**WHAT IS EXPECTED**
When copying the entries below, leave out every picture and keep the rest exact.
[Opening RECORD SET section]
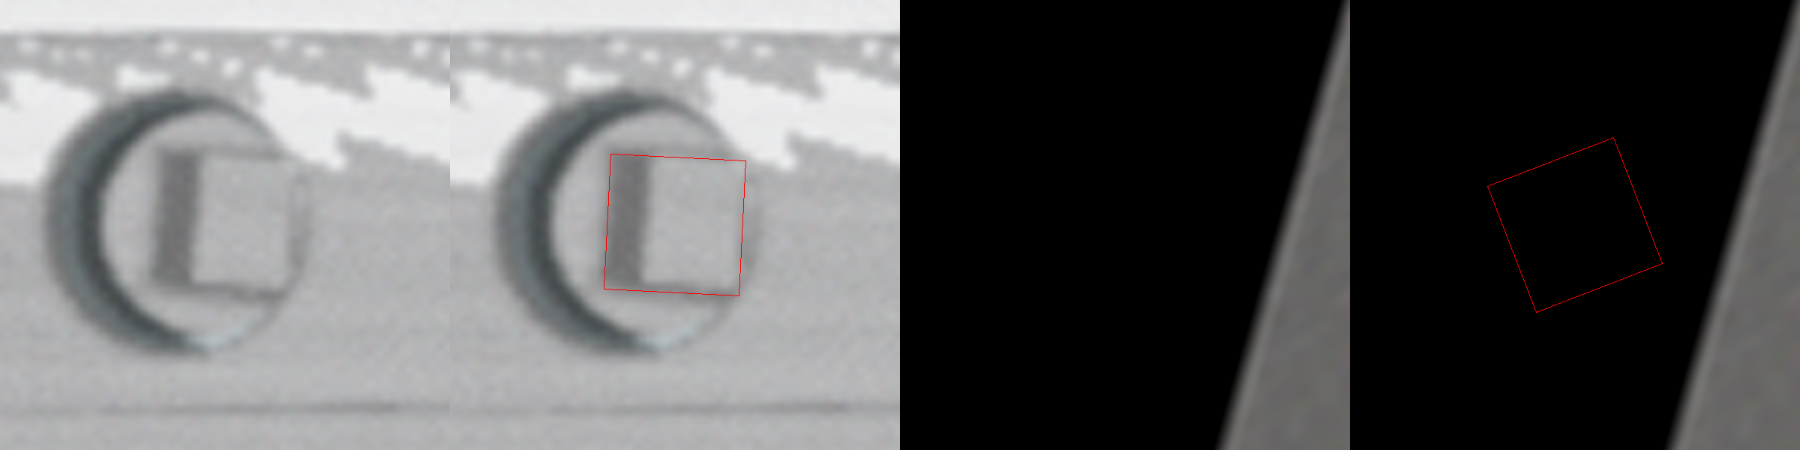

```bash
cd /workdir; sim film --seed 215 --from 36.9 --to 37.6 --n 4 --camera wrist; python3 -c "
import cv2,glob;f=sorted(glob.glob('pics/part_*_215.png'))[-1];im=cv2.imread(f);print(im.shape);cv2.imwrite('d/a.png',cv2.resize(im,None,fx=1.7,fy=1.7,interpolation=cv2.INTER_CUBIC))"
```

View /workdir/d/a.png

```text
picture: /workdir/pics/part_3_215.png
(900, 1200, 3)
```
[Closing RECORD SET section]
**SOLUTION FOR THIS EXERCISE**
```bash
cd /workdir; sim film --seed 215 --from 36.9 --to 37.6 --n 4 --camera wrist; python3 -c "
import cv2,glob;f=sorted(glob.glob('pics/part_*_215.png'))[-1];im=cv2.imread(f);print(im.shape);cv2.imwrite('d/a.png',cv2.resize(im,None,fx=1.7,fy=1.7,interpolation=cv2.INTER_CUBIC))"
```

View /workdir/d/a.png

```text
picture: /workdir/pics/part_3_215.png
(900, 1200, 3)
```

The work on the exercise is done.